MadSci Network: Zoology
Query:

Re: Why do certain sound frequencies attract or disperse fish?

Date: Tue Feb 3 22:55:52 1998
Posted By: John Franklin Rawls, grad student, Developmental Biology, Washington University
Area of science: Zoology
ID: 885477341.Zo
Message:

This is a wonderful question! In a short answer, we don't know why fish respond in different ways to different types of sound. You and I also respond differently to different sounds, and that process is also not well understood. There are many people currently studying the ways in which animals hear and how that information is processed in the central nervous system.

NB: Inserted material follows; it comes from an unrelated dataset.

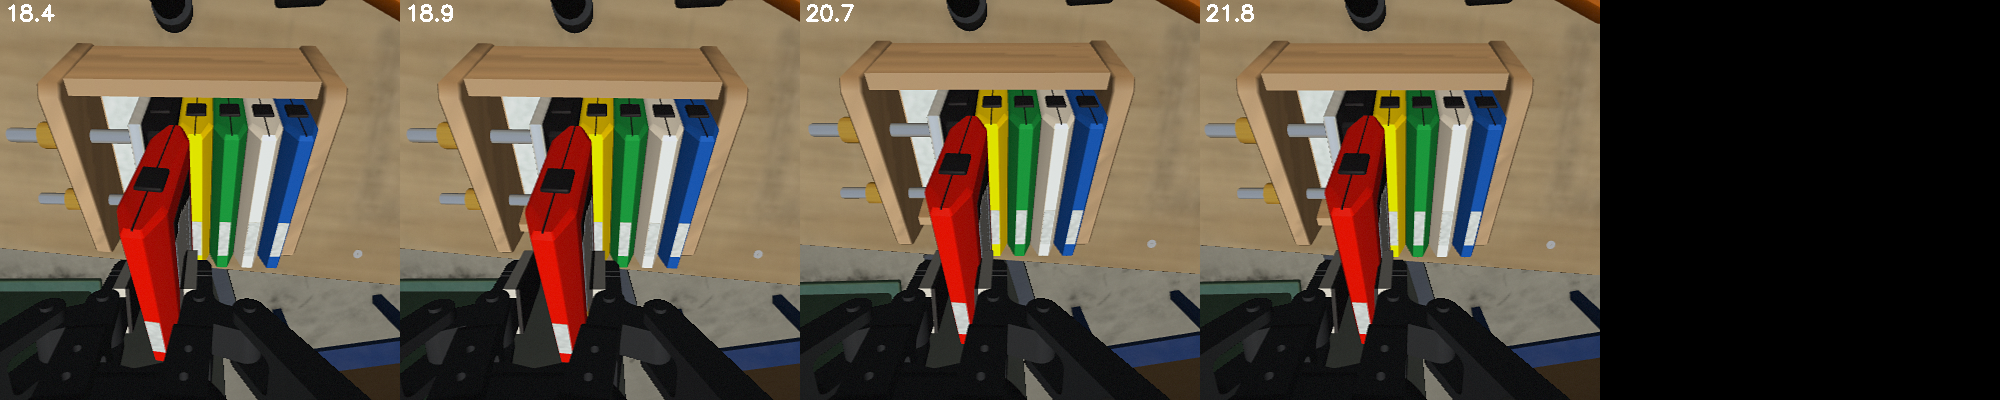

Fish have two main organs that they use to "hear", the otolith organs and the swim bladder. The otolith organs are similar to our ears in location and function. They contain the otoliths, which are dense, gelatinous structures consisting of calcium carbonate crystals . When sound waves reach the otoliths, they cause specialized hair cells to send signals to the brain. The otolith organs are responsible for detecting a variety of frequencies and providing directional information. The other "hearing" organ is the swim bladder. It's main function is to allow the fish to change its depth in the water. However, sound causes the volume of the swim bladder to change briefly, and the fish can use this to detect very sensitive frequencies of sound. However, the swim bladder provides no directional information. Therefore, fish detect the type of sound with both otolith organs and the swim bladder, and determine where the sound is coming from through the otolith organs.

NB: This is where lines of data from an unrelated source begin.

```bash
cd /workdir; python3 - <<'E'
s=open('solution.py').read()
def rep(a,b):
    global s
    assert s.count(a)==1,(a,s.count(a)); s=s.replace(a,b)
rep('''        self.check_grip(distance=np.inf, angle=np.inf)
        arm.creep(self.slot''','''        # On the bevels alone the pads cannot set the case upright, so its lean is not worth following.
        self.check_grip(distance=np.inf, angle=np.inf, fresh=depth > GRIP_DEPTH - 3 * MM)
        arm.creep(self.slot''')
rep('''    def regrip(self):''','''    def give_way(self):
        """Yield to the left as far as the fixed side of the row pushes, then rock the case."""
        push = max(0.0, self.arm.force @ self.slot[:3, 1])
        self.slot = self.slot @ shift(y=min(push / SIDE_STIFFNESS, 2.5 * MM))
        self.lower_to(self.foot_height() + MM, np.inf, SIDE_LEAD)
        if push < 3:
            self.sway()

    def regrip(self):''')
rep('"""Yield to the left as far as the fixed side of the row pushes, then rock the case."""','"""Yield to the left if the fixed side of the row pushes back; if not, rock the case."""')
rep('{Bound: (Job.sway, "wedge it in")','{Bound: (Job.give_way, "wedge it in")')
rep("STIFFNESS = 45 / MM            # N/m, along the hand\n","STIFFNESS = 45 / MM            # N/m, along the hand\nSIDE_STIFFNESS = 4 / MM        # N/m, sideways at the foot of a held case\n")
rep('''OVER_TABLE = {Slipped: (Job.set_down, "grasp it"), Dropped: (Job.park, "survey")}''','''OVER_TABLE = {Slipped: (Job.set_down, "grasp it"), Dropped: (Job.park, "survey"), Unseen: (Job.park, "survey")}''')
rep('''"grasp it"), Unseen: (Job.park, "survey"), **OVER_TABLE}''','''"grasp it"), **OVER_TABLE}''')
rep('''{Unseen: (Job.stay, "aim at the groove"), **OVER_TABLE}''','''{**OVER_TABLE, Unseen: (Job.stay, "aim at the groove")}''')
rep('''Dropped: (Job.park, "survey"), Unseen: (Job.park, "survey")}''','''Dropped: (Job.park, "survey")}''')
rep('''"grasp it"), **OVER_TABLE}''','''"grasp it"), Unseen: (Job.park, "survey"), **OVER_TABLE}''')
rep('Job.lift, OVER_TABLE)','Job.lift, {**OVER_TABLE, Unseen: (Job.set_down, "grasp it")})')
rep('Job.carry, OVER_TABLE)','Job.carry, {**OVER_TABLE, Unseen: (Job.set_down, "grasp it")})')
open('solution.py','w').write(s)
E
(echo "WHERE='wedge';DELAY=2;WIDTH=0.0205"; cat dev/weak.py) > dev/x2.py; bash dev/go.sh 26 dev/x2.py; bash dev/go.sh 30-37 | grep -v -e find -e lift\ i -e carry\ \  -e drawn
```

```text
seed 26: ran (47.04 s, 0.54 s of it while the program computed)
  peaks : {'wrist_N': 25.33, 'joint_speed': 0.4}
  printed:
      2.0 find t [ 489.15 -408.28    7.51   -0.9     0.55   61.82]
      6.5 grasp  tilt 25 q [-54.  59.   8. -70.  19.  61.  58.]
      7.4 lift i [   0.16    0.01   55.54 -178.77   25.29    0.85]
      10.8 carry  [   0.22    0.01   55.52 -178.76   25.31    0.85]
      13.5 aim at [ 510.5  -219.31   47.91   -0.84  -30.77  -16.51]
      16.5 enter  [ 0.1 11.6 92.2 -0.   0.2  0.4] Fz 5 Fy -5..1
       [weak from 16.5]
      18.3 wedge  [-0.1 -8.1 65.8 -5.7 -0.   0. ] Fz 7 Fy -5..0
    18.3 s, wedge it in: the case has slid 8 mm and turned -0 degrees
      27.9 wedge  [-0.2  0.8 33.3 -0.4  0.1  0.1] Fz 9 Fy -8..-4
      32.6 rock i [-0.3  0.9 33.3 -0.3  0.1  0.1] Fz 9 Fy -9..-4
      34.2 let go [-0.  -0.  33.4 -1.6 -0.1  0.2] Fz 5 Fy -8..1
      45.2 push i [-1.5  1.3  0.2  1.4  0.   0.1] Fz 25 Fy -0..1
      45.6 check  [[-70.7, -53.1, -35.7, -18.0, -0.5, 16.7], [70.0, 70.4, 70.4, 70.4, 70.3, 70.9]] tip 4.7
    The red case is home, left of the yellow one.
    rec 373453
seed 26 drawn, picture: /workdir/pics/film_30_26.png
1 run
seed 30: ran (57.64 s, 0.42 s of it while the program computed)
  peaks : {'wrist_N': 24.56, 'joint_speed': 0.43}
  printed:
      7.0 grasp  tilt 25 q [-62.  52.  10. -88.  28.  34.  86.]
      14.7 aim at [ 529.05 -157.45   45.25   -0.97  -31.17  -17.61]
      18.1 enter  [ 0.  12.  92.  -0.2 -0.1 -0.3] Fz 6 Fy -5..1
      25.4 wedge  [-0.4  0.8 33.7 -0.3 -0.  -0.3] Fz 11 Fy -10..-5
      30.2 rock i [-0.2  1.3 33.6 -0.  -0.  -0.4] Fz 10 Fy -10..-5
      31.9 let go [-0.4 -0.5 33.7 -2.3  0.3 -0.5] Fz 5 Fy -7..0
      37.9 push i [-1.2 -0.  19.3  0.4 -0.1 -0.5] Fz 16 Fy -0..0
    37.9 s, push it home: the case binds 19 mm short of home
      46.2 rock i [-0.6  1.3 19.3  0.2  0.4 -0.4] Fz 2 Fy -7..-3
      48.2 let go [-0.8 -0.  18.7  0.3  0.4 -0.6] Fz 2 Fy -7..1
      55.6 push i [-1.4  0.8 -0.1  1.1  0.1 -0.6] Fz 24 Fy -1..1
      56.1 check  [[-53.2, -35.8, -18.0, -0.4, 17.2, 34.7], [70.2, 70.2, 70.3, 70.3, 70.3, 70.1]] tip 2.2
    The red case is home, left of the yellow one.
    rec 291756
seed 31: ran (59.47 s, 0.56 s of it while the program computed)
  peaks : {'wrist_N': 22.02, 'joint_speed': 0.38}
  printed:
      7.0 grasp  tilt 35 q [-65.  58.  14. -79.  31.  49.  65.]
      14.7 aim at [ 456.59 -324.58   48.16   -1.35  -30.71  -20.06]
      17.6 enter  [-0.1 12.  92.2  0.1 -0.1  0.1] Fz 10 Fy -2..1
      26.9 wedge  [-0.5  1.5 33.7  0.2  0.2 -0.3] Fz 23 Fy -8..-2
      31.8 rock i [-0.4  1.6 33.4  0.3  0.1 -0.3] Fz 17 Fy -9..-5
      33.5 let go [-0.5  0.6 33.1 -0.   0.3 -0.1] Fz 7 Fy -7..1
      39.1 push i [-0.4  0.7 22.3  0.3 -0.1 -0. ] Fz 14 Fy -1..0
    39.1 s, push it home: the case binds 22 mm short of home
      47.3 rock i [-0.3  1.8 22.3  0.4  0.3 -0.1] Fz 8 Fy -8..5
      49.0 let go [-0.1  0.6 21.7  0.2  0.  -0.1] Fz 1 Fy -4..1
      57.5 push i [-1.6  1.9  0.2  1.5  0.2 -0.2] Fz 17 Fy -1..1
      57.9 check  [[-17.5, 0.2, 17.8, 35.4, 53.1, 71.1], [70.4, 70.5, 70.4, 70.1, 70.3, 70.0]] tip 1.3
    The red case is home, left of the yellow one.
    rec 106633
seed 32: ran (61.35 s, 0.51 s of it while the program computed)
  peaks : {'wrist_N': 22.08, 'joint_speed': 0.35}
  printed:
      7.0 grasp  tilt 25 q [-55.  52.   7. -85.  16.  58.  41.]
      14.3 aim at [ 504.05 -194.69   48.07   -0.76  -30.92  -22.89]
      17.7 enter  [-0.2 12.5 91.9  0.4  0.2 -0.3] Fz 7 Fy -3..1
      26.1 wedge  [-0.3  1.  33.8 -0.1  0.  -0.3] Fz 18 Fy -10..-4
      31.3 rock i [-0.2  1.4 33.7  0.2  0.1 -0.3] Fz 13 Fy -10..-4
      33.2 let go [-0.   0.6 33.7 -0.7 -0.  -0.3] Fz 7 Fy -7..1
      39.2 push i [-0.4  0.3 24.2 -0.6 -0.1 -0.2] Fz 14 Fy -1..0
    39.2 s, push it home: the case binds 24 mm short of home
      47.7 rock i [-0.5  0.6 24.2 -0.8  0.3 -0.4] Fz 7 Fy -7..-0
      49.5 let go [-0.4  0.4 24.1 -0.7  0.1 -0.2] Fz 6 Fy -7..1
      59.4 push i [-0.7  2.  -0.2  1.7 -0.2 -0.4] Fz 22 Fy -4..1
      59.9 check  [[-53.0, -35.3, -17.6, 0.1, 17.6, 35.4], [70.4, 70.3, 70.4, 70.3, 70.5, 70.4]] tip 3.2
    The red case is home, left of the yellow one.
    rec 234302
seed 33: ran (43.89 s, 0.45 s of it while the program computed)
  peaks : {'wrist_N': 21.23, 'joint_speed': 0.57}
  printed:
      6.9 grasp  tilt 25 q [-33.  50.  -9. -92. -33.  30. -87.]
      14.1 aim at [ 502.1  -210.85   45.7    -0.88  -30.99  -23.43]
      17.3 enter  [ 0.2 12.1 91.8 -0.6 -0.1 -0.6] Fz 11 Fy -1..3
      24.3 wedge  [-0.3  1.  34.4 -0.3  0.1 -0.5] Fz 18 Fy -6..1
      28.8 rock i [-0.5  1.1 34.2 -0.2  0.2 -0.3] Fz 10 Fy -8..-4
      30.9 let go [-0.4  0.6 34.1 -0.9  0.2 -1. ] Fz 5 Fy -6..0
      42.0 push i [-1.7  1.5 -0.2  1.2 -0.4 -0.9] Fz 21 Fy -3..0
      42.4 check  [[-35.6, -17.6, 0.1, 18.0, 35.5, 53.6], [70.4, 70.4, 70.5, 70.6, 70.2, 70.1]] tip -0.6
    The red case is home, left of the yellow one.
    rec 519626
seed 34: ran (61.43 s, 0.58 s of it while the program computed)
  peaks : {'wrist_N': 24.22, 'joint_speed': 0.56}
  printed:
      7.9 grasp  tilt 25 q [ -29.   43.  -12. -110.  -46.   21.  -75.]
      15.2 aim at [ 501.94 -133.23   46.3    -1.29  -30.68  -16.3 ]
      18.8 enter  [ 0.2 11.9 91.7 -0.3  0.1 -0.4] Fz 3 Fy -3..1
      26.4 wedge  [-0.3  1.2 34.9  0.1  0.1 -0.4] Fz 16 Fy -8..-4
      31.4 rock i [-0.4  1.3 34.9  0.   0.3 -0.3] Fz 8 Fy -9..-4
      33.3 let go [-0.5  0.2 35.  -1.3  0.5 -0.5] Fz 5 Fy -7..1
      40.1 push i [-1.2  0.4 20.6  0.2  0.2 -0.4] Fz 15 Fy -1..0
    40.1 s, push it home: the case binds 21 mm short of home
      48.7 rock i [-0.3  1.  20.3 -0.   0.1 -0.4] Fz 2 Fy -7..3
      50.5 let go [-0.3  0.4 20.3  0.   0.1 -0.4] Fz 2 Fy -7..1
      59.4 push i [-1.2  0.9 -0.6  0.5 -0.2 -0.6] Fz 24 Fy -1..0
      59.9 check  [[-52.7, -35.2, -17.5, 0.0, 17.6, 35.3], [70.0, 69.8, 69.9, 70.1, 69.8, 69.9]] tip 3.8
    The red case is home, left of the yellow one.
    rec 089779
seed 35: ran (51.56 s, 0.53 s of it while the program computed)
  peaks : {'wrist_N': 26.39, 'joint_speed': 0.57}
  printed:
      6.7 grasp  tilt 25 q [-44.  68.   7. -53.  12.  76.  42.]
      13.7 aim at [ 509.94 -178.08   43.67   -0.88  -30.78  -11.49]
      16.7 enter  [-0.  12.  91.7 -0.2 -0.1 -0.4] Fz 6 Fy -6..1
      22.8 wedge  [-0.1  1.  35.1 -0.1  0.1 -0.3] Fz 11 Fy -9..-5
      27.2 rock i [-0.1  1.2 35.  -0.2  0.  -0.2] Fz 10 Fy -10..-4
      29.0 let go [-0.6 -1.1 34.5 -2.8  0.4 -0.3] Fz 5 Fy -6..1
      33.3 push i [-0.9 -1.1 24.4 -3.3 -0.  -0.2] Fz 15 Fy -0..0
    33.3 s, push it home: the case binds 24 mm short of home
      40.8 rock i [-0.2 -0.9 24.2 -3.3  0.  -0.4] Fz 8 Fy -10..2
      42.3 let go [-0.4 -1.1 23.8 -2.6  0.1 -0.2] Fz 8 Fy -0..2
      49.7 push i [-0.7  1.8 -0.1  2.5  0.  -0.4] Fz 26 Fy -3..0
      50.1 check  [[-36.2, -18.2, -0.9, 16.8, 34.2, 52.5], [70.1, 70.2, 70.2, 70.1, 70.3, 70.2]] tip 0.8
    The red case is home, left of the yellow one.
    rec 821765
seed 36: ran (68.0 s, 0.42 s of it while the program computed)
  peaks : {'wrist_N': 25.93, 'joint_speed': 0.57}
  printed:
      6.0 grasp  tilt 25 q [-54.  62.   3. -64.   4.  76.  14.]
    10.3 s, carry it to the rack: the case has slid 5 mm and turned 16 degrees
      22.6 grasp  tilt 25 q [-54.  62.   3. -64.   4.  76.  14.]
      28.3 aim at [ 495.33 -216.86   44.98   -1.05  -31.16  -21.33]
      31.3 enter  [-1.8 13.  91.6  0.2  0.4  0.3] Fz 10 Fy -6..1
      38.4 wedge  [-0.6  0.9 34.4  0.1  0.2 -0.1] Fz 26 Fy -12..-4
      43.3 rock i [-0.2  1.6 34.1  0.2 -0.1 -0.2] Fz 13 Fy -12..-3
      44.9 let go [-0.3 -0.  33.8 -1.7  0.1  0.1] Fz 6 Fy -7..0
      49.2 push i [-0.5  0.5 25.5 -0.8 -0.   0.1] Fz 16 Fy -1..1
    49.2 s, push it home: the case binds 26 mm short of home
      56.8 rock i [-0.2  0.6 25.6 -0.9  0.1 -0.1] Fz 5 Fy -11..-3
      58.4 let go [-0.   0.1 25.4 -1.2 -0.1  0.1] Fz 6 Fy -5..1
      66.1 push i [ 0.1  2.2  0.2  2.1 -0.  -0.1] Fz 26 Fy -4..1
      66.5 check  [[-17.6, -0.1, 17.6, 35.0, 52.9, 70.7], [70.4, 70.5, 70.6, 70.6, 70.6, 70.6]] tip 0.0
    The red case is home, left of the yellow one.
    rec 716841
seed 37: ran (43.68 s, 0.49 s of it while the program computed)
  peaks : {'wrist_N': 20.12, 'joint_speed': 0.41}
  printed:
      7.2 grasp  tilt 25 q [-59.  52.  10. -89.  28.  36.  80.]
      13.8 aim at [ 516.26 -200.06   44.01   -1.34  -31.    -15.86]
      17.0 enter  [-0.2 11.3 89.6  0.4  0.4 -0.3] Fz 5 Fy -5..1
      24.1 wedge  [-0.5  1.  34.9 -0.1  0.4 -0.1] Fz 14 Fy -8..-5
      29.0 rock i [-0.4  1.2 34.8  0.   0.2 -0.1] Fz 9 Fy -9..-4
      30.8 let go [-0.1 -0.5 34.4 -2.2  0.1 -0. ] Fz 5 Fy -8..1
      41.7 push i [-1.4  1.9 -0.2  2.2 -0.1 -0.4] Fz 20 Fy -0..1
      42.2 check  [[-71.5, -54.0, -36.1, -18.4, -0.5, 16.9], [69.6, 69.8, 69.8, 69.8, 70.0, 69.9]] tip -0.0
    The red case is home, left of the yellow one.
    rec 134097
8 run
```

Once these signals reach the brain, the fish interprets them and decides how to react. The way the brain translates this kind of information is a very important question and there are no good answers yet. It is safe to say though, that fish are probably attracted to sound which they associate with food or other friendly fish, while they probably swim away from something that sounds dangerous. How the fish knows which sounds are bad and which are good is another interesting question with no good answers yet. There are a number of people studying the neural pathways responsible for hearing, but how hearing relates to behavior is unknown. Such behavior could be innate or learned over time. But a fish that does not know to swim away from what sounds like a predator is likely to soon be lunch, so only the fish that make these appropriate distinctions will live see another day! Therefore, only the "smart" fish will be selected to create the next generation of fish.

For a picture showing the otolith organs and the swim bladder, go to http://zfish.uoregon.edu:80/zf_info/zfbook/stages/figs/fig39b.jpg. Frame G shows the front of an embryonic zebrafish. The eye is the top dark circle and the swim bladder is the bubble-like organ lower in the picture. In between the eye and the swim bladder is a clear circle of similar size which is the otolith organ.